Die Verwandten von Vida Abena Agbozo lachen, die Gäste tanzen. 600 Menschen sind gekommen, um Abschied von ihr zu nehmen - oder besser gesagt: um das Leben der Toten zu feiern. In Ghana sind Beerdigungen nicht allein Trauerveranstaltungen. Sie sind, wie das Projekt "The Last Journey" der Fotografin Ana Palacios zeigt, ein Anlass zu Freude und Feier.
Der Glaube, dass der Tod das Tor zum ewigen Leben sei, sei in Ghana und Afrika tief verankert, sagt Palacios. Begräbnisse sind aber auch eines der wichtigsten gesellschaftlichen Ereignisse in dem westafrikanischen Land: Je eindrucksvoller die Beerdigung, je mehr Gäste, desto größer das Ansehen in der Gemeinschaft. "Für viele ist eine Beerdigung viel wichtiger als eine Hochzeit", sagt Palacios. "Sie ist auch viel teurer."
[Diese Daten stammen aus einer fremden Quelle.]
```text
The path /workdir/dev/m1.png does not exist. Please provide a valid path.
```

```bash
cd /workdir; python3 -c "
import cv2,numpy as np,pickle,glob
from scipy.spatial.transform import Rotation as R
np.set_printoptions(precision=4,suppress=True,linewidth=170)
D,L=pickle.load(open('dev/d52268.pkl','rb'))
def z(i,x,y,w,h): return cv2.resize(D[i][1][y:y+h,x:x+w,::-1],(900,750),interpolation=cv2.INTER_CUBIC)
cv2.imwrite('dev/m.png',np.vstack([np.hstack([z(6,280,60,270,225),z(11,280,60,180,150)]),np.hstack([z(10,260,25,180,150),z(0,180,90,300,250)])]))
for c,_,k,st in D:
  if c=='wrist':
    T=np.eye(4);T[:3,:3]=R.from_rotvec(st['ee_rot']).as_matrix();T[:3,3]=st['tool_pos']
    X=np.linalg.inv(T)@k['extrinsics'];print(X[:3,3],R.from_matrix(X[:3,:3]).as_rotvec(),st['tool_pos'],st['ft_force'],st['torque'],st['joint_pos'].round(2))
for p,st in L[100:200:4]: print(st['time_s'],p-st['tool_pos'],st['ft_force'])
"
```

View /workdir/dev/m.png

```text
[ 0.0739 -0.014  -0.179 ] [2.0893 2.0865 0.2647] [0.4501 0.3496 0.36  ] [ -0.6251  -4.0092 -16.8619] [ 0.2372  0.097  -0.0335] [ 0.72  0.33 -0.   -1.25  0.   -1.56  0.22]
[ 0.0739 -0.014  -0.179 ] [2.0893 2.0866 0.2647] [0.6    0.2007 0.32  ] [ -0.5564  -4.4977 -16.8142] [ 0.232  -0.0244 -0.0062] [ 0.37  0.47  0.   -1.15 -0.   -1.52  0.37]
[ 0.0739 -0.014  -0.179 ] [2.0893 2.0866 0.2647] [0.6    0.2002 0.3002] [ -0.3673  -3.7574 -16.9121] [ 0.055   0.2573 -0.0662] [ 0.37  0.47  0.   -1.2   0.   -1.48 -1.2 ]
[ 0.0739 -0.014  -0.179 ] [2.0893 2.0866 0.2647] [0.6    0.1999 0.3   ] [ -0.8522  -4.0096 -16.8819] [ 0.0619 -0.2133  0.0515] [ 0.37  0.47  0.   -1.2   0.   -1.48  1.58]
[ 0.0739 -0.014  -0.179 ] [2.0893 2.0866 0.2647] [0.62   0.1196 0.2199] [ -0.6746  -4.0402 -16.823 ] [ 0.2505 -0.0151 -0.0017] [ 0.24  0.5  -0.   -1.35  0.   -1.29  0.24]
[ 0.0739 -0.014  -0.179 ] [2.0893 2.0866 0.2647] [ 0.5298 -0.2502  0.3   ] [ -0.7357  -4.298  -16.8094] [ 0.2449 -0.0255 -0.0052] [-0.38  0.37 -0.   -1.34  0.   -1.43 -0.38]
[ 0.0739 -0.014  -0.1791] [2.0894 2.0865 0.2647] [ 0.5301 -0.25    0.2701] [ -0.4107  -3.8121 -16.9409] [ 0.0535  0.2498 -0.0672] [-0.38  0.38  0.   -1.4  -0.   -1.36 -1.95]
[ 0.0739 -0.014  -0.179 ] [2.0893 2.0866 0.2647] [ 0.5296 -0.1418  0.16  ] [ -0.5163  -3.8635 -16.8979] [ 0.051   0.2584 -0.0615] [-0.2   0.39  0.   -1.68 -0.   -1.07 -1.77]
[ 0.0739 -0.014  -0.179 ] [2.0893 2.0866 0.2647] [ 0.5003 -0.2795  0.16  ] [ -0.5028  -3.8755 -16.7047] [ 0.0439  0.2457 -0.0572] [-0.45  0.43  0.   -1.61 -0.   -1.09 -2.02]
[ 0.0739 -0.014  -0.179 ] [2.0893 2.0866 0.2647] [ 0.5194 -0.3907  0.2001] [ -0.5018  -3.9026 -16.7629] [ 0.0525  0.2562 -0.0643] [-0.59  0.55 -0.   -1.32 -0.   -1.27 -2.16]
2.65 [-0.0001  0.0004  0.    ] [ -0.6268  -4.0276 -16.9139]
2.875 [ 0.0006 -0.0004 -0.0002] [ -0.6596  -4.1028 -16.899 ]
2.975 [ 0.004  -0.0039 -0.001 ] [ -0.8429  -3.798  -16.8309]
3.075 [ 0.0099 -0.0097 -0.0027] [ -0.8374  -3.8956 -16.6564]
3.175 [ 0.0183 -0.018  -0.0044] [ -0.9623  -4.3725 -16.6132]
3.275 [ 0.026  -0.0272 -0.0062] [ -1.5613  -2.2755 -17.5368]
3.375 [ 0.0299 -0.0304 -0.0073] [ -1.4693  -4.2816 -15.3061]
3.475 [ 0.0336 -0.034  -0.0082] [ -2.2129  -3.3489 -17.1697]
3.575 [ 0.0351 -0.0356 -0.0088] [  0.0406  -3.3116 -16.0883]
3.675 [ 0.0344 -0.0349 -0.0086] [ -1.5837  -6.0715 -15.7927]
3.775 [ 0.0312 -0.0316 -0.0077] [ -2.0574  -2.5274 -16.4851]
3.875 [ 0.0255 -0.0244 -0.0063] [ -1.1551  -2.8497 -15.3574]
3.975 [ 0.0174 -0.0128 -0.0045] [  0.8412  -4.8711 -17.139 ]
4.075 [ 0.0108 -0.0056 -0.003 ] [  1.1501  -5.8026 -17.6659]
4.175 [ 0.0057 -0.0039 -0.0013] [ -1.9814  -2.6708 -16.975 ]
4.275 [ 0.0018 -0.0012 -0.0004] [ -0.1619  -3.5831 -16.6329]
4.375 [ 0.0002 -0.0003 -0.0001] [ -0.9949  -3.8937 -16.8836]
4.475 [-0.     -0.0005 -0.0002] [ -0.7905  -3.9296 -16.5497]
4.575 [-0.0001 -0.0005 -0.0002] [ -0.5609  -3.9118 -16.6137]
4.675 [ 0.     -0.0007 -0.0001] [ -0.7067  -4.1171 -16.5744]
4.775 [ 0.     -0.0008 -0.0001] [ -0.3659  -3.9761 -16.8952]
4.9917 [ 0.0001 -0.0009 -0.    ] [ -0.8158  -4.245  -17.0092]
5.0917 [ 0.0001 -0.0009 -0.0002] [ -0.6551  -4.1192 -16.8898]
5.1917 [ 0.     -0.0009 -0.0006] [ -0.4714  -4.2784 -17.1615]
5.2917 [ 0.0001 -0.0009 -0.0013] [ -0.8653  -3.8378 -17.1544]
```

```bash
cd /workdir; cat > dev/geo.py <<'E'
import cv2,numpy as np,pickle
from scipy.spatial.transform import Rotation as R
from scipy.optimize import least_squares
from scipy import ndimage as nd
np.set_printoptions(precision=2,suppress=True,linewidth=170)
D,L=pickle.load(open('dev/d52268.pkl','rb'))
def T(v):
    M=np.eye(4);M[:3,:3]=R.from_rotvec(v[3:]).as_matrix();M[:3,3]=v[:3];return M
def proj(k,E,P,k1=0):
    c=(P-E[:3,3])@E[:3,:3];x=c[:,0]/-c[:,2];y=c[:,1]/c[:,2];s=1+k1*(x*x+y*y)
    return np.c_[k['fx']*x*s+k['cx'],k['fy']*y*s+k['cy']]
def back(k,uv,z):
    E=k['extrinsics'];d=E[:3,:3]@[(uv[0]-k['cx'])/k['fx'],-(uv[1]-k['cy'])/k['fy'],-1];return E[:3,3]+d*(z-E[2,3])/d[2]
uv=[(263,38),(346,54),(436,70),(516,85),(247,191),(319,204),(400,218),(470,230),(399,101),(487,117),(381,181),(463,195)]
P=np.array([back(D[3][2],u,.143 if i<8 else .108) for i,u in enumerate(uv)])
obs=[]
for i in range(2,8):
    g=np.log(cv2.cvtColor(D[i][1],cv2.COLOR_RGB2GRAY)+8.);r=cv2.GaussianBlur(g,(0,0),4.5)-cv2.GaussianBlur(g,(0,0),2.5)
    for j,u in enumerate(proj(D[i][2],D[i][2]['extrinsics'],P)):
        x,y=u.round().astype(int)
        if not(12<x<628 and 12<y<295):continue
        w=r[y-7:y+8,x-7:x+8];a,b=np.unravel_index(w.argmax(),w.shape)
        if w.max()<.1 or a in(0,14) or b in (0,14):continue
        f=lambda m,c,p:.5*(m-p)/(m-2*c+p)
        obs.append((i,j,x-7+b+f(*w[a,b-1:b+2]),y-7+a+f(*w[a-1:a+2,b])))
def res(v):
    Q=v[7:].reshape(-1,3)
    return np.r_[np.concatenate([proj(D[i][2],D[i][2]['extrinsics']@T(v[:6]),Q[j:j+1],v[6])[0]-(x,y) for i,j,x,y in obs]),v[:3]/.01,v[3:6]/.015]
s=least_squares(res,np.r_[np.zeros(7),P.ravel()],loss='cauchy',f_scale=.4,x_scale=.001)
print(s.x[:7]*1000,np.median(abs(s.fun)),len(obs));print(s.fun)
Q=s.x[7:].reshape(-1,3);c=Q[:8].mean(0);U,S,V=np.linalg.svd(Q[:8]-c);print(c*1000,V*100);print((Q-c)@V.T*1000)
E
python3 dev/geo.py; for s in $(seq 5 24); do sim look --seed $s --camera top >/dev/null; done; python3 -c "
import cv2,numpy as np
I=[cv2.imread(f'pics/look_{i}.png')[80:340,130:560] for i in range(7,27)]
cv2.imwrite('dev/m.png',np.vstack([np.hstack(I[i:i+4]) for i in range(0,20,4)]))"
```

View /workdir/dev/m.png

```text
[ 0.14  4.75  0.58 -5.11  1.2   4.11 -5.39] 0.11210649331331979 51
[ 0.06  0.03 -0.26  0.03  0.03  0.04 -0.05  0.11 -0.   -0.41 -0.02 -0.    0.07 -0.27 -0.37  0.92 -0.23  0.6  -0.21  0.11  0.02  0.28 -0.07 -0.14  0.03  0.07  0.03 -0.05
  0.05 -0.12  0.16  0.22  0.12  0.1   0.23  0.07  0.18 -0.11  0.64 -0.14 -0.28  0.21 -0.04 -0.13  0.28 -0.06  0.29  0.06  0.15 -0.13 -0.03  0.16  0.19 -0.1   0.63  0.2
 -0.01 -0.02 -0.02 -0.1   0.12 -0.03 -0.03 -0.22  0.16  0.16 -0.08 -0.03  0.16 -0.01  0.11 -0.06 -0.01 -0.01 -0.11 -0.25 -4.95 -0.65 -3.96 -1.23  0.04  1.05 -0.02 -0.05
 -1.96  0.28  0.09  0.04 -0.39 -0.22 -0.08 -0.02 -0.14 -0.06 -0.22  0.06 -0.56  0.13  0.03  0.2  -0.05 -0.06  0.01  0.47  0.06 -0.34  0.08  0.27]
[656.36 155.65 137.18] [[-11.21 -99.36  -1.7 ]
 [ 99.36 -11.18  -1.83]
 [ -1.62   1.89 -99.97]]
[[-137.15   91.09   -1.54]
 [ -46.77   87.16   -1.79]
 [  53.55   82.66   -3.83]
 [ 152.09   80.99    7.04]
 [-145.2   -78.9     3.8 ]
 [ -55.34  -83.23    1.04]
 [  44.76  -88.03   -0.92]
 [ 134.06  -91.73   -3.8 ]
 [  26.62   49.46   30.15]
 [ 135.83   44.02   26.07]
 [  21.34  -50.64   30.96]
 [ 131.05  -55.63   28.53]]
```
Umgerechnet können Totenwache, Bestattung und Gottesdienst zusammen bis zu 15.000 Euro kosten. Zu den Ausgaben gehört nicht selten ein extravaganter Sarg mit einer besonderen, auf die Wünsche des Toten und seiner Familie zugeschnittenen Form. Hinzu kommen Plakate am Straßenrand, die über die Beerdigung informieren. Manche Familien "bewerben" die Trauerfeier auch im Radio.
Und dann gibt es noch das "Einfrieren" der Leiche: Die Körper der Toten werden in einer Kältekammer aufbewahrt, während die Familie die Beerdigung organisiert und nach einem Termin sucht, an dem möglichst viele Gäste kommen können. Da dies ein langwieriger Prozess sein kann, wird die Leiche nicht selten monate-, manchmal sogar jahrelang aufbewahrt. Die Kosten: umgerechnet 3,80 Euro pro Tag.
Ana Palacios wurde 2014 bei einem Aufenthalt in der äthiopischen Hauptstadt Addis Abeba auf diese Praxis aufmerksam. "Bei einem Abendessen saß ich neben einem Geistlichen aus Ghana, der mir davon erzählte, dass er in ein paar Monaten einer Beerdigung beiwohnen würde", erinnert sich die Fotografin. "Das überraschte mich: ein Begräbnis, von der man schon Monate vorher weiß?" So sei die Idee zum Projekt entstanden.
Die Beerdigungen sind mehrtägige Veranstaltungen: Die Totenwache findet in der Regel freitags statt. Am Samstag wird der Tote zu Grabe getragen. Am Sonntag gibt es dann eine Messe. Manchmal gehen die Feierlichkeiten danach noch tagelang weiter. Die Familie des Toten trägt die Kosten für die Verpflegung der Gäste und die Unterbringung aller, die von weither anreisen.
In einem Land, in dem das jährliche Bruttoinlandsprodukt pro Kopf laut Weltbank bei umgerechnet rund 1300 Euro liegt, werden solch extravagante Bestattungen aber für viele zu einer finanzielle Falle. "Die Ausgaben haben schon Tausende Familien im Land in den Bankrott geführt", sagt Ana Palacios. Vor allem ärmere Familien würden sich oft verschulden, um ein möglichst opulentes Begräbnis zu ermöglichen.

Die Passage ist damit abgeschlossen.